The present lack of domestic COOL on meat suggests that most consumers "neither give the product's country of origin much thought, nor view imported product as inferior," says ERS. This may be due to the fact that USDA allows only meat imports that meet U.S. safety standards. What is more, the absence of a niche market for domestic meats for those consumers concerned about safety of imported product suggests that most consumers trust and accept the assessment of food safety regulators that imports are as safe as domestic meat products, says ERS.
Another reason for the lack of COOL is that consumers may view imported products as superior. Unlike foreign suppliers that choose to use geographic indicators to set quality standards so their country's label becomes associated with superior quality, U.S. food suppliers would have little incentive to supply a "Made in USA" label for foods where domestic product quality varies widely, says ERS. "Instead, individual firms align their products in consumers' minds with a smaller, specialized group of products." Furthermore, even if some consumers prefer domestic product over imports, their willingness to pay more might not be enough to cover labeling costs, adds ERS.

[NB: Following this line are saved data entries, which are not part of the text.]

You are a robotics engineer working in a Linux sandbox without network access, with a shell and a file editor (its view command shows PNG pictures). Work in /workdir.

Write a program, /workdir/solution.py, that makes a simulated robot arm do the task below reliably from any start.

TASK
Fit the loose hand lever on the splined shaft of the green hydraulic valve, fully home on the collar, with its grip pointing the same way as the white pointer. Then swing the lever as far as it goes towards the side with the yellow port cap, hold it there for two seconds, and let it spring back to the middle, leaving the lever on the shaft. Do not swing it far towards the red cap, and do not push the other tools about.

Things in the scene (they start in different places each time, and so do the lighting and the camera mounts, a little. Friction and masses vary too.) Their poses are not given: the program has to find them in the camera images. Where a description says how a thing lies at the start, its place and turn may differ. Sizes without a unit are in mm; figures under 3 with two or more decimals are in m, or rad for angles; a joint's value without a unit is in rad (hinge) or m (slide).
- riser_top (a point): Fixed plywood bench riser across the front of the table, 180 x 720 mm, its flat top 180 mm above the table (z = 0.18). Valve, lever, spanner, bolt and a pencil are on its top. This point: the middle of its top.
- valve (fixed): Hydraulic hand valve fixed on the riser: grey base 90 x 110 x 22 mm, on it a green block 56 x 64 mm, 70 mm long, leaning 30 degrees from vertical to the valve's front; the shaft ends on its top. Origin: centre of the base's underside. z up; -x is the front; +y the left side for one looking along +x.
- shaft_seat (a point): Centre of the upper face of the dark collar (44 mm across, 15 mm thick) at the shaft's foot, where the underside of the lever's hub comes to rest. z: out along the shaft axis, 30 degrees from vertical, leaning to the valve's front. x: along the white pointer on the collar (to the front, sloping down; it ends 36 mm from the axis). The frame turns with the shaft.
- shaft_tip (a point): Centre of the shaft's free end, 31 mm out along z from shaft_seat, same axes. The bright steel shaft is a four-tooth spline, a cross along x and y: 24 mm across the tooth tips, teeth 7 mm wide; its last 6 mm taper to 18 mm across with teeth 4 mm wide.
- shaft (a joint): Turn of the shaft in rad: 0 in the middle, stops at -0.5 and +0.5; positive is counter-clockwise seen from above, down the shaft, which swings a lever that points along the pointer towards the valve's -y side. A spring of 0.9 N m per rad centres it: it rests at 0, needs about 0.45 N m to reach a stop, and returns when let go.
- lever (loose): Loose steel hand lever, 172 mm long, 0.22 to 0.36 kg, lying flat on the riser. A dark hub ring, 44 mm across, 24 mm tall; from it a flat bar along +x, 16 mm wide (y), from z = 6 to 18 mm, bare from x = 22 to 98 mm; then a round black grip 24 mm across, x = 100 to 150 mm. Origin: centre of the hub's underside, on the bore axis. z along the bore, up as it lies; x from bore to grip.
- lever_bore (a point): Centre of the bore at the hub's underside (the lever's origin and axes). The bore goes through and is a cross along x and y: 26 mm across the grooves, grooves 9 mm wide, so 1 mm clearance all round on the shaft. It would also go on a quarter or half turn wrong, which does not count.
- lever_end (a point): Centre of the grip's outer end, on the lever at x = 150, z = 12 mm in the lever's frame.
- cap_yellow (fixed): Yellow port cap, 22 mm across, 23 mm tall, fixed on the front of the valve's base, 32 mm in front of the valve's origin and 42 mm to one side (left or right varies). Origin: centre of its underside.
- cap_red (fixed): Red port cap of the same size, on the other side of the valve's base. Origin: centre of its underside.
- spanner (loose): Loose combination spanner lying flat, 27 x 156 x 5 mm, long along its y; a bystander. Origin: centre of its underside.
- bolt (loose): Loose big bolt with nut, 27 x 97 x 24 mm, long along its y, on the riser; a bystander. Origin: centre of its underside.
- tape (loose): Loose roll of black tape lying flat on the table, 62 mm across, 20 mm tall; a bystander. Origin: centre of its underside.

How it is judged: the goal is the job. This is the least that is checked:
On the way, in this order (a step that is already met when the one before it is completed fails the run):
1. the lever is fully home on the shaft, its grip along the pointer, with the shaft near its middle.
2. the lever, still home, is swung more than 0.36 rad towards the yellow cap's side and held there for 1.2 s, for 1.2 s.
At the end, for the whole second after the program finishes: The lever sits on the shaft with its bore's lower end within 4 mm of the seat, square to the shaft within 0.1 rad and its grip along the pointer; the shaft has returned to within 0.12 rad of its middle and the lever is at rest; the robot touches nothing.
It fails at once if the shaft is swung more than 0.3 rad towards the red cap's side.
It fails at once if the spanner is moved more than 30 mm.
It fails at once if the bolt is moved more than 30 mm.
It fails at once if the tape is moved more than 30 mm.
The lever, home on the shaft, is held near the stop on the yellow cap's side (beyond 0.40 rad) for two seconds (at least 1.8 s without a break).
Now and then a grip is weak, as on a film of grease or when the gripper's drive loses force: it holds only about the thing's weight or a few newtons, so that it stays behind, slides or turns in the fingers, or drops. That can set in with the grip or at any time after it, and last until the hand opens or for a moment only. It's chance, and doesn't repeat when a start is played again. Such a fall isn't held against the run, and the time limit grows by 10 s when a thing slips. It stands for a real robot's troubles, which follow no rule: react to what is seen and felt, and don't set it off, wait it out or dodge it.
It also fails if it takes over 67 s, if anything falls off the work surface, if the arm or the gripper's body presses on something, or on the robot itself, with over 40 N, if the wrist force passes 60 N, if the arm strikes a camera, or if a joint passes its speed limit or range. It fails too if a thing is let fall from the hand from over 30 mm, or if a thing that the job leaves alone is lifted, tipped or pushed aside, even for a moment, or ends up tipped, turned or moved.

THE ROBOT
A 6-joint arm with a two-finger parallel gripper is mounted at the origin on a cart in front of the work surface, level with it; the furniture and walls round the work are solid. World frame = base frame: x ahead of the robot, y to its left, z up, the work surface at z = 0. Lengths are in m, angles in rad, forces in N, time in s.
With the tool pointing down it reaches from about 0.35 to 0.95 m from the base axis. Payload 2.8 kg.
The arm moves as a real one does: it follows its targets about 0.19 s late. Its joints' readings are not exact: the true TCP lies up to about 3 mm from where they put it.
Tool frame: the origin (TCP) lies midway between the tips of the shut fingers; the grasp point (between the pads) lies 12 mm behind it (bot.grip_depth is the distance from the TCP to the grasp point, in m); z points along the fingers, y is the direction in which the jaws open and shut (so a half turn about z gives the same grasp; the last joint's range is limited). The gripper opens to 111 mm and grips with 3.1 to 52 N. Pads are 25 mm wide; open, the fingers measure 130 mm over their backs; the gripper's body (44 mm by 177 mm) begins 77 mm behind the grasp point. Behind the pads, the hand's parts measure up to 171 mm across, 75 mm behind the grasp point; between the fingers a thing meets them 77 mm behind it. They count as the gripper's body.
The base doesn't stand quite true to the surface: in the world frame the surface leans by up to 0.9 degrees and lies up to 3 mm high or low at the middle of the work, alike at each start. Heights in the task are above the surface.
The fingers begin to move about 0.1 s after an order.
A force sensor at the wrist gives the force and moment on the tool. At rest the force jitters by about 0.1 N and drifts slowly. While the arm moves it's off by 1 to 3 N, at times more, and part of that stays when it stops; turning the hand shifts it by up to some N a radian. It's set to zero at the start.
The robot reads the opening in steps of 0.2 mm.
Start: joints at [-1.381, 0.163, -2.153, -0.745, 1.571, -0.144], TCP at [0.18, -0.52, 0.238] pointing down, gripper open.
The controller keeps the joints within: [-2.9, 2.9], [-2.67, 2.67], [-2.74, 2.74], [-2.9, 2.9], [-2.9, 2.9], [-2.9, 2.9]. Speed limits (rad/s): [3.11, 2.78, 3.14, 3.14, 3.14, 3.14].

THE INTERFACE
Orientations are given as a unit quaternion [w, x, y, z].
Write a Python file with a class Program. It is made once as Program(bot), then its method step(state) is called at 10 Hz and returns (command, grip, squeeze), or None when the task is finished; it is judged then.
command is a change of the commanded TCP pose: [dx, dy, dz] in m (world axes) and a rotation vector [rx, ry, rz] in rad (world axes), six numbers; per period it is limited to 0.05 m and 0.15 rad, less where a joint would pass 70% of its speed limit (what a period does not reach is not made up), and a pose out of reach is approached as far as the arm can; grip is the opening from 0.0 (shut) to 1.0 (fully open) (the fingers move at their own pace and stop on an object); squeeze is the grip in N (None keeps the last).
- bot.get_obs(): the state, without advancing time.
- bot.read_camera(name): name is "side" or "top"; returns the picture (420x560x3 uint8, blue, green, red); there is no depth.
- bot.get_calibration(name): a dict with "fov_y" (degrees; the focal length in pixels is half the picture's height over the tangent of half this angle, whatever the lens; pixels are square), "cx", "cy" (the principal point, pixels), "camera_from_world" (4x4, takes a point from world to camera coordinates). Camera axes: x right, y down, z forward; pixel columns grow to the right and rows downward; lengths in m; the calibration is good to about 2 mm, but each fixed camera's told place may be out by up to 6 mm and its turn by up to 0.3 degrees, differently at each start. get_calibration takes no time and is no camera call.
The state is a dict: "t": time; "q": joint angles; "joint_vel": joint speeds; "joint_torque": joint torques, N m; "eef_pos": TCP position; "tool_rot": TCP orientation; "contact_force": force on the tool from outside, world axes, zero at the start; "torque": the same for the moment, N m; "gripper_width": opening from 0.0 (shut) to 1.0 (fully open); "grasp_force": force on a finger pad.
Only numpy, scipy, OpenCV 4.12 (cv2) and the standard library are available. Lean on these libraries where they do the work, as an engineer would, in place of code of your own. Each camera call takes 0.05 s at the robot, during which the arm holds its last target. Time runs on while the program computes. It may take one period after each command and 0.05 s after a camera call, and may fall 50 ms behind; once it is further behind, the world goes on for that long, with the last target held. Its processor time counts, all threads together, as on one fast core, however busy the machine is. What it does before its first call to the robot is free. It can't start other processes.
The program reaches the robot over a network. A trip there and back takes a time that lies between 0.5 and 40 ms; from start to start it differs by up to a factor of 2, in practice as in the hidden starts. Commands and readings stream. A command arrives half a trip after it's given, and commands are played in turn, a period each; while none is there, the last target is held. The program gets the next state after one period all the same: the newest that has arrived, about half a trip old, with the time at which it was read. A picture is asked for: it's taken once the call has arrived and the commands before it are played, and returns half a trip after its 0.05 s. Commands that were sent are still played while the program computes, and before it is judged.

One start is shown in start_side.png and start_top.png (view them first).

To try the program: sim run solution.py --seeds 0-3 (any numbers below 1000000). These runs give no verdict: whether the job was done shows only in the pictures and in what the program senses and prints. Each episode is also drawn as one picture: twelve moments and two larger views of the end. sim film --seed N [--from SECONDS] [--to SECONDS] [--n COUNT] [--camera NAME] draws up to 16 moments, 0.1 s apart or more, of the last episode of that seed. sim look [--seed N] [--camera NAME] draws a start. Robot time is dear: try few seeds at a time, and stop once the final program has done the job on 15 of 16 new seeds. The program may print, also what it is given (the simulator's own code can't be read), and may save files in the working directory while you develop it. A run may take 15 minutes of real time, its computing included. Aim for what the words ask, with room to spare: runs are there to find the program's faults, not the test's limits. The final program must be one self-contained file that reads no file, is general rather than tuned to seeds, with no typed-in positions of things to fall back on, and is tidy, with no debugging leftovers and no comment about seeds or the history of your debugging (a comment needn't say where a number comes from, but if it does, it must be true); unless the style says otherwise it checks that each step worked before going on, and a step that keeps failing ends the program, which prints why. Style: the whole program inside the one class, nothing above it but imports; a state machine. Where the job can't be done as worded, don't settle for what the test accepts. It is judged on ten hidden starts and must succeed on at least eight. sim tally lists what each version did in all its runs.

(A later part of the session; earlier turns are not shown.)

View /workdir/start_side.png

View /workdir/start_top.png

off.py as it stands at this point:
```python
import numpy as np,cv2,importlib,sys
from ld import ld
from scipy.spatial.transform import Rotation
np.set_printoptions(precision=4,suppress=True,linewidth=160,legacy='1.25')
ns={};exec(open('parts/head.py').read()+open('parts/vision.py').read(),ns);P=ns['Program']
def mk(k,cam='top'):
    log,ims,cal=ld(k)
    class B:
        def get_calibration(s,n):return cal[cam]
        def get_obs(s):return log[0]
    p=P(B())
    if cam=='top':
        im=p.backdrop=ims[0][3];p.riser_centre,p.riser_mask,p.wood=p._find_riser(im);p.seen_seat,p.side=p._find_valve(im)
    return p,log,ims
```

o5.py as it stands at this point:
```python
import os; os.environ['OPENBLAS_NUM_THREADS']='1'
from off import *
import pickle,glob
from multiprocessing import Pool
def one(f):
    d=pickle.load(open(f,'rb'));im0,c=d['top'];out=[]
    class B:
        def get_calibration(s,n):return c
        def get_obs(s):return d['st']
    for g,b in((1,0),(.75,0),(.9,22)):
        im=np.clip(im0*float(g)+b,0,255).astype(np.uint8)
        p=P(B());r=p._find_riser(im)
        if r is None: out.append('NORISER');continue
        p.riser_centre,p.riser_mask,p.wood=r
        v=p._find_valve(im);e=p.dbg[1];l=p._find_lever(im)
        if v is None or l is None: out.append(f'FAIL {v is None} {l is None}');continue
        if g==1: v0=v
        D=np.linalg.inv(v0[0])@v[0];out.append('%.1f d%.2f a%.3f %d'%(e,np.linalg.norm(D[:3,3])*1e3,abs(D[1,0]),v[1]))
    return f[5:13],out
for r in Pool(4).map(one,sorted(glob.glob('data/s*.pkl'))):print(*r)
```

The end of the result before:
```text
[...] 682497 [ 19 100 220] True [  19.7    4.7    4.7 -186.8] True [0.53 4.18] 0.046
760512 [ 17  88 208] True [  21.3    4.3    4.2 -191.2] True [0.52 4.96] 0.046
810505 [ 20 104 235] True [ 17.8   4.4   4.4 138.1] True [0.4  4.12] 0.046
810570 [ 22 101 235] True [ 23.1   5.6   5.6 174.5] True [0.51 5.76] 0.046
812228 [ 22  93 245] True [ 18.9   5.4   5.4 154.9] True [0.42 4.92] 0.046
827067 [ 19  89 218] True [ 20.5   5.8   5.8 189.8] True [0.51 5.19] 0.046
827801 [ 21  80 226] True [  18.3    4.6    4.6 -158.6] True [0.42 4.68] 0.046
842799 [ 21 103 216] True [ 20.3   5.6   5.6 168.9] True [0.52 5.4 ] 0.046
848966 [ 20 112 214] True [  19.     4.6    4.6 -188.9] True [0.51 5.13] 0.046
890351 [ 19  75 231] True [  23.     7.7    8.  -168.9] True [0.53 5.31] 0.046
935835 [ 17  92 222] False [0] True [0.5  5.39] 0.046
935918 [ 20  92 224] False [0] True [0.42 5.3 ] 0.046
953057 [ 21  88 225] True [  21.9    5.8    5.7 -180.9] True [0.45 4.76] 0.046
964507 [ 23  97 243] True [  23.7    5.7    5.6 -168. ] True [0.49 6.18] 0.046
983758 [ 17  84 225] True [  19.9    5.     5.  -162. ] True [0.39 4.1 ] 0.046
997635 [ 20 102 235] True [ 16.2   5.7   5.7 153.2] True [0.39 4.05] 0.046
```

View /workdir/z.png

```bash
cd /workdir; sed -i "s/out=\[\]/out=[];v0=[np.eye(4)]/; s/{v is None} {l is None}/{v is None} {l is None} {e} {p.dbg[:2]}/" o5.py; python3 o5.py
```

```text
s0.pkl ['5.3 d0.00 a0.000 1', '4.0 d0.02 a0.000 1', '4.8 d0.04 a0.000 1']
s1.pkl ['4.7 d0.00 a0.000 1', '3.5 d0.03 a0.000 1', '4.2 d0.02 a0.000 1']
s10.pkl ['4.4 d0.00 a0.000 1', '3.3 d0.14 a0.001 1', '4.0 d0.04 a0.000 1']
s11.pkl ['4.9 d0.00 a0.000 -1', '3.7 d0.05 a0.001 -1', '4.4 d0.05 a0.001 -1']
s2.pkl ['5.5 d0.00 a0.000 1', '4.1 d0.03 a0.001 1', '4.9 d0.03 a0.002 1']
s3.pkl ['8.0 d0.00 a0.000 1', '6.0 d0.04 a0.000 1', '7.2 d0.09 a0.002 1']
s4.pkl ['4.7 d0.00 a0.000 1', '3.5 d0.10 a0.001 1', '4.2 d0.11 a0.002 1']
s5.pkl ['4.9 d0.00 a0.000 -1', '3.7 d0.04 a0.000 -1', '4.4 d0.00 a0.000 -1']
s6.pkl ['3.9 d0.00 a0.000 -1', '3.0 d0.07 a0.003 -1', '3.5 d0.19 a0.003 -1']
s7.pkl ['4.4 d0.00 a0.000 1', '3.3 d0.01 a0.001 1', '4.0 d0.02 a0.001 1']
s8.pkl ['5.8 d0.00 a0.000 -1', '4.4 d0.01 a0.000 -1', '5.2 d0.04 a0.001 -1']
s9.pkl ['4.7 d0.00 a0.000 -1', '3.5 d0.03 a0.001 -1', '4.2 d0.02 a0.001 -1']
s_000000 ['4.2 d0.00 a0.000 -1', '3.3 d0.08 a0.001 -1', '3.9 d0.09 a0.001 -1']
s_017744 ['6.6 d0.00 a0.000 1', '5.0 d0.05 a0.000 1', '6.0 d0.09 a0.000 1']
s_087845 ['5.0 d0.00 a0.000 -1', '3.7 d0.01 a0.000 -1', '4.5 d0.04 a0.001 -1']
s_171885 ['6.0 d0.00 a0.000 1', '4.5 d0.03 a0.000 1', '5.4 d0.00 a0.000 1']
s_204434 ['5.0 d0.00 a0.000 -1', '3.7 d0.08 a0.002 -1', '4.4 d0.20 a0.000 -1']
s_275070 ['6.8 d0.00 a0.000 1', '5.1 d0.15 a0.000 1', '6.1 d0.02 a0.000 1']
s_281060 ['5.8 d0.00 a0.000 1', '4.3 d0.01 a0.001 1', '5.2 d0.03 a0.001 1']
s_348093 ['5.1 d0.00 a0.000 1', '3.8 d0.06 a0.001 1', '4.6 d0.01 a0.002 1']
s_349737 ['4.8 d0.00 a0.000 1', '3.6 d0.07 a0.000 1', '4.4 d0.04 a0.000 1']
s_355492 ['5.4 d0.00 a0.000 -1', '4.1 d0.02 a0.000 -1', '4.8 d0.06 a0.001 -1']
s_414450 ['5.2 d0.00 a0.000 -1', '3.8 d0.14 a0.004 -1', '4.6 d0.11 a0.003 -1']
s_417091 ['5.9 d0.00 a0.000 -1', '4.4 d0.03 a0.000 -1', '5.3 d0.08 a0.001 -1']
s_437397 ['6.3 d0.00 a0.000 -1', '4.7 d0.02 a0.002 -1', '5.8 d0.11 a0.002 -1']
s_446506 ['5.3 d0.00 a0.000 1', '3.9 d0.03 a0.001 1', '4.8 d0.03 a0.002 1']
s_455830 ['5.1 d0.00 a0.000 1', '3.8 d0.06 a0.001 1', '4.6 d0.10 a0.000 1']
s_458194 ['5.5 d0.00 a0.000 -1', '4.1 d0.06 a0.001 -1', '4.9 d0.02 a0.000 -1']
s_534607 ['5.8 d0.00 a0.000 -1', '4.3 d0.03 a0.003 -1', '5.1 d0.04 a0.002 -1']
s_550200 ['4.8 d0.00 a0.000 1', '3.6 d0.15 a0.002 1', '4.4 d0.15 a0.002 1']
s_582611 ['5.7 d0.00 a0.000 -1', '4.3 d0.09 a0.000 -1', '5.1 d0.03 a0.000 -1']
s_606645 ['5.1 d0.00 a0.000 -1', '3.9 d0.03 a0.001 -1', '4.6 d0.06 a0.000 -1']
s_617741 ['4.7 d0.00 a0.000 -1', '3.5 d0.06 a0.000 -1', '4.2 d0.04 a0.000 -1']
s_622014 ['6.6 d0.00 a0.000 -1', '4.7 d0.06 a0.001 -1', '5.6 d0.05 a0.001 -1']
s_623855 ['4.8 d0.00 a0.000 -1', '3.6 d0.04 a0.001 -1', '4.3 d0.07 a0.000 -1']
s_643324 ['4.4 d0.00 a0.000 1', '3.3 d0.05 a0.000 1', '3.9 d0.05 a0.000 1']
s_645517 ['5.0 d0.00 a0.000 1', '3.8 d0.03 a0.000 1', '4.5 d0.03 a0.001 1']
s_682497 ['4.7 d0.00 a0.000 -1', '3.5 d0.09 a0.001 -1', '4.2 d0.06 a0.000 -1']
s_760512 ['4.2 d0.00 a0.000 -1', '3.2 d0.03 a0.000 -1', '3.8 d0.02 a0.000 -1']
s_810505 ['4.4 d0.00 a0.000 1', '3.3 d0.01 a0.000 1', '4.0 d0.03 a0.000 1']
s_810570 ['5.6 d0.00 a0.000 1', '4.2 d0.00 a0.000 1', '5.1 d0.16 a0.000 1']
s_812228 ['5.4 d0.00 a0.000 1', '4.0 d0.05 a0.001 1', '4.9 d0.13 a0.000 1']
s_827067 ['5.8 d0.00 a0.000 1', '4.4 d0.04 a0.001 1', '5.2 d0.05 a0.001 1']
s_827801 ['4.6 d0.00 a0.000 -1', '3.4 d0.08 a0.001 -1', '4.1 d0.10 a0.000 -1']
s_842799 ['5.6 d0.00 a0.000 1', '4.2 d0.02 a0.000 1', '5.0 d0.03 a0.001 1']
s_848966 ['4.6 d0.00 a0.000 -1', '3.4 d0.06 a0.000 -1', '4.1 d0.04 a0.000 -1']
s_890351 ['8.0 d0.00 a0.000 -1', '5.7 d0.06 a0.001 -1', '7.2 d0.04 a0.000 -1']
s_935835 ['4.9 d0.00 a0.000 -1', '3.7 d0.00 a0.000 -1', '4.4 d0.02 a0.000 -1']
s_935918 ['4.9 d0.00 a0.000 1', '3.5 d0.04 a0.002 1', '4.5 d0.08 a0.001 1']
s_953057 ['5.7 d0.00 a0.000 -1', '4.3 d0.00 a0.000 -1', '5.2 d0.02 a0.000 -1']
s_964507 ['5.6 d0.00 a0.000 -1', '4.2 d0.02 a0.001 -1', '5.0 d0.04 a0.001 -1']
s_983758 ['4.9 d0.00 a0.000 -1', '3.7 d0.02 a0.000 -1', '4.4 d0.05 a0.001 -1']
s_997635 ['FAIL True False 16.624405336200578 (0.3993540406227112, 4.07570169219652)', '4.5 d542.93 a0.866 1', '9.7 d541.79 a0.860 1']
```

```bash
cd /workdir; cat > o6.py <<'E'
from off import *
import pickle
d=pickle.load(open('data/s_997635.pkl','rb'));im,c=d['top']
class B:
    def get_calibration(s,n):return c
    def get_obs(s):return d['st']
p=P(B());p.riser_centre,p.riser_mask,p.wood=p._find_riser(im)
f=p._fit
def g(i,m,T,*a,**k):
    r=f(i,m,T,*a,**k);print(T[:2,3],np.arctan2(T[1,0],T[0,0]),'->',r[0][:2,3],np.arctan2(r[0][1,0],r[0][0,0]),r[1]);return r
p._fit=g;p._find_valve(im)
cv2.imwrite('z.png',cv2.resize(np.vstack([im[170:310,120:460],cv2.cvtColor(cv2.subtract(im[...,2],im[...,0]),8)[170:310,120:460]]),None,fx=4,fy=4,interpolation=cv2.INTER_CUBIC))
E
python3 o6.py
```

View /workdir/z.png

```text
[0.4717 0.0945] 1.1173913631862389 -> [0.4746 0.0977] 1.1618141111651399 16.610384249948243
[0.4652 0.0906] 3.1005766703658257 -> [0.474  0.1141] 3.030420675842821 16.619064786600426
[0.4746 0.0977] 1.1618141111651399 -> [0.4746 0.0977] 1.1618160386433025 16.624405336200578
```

There is no clear evidence of a market information failure, where market conditions make it impossible for truthful food suppliers to convince consumers that labels are reliable, says ERS. The report offers as evidence the lack of participants in an ongoing, voluntary USDA program that allows fresh muscle cuts of beef to be identified as "U.S. Beef." Insufficient competition is also not an issue, according to ERS, as market structure would not be a stumbling block in the face of an economic incentive created by consumer demand.
Using cost estimates from USDA's Agricultural Marketing Service for direct incremental record keeping and operating costs, an ERS model found that U.S. production of the covered commodities--red meats, fish, shellfish, fresh and frozen fruits and vegetables and peanuts--plus livestock "would experience a modest decline, and trade would decrease relative to the base period. Moreover the overall price level for these commodities would increase, which reduces consumer welfare."
"We find little evidence that the market is not efficiently meeting the preferences of consumers for country of origin information and labels," concludes ERS.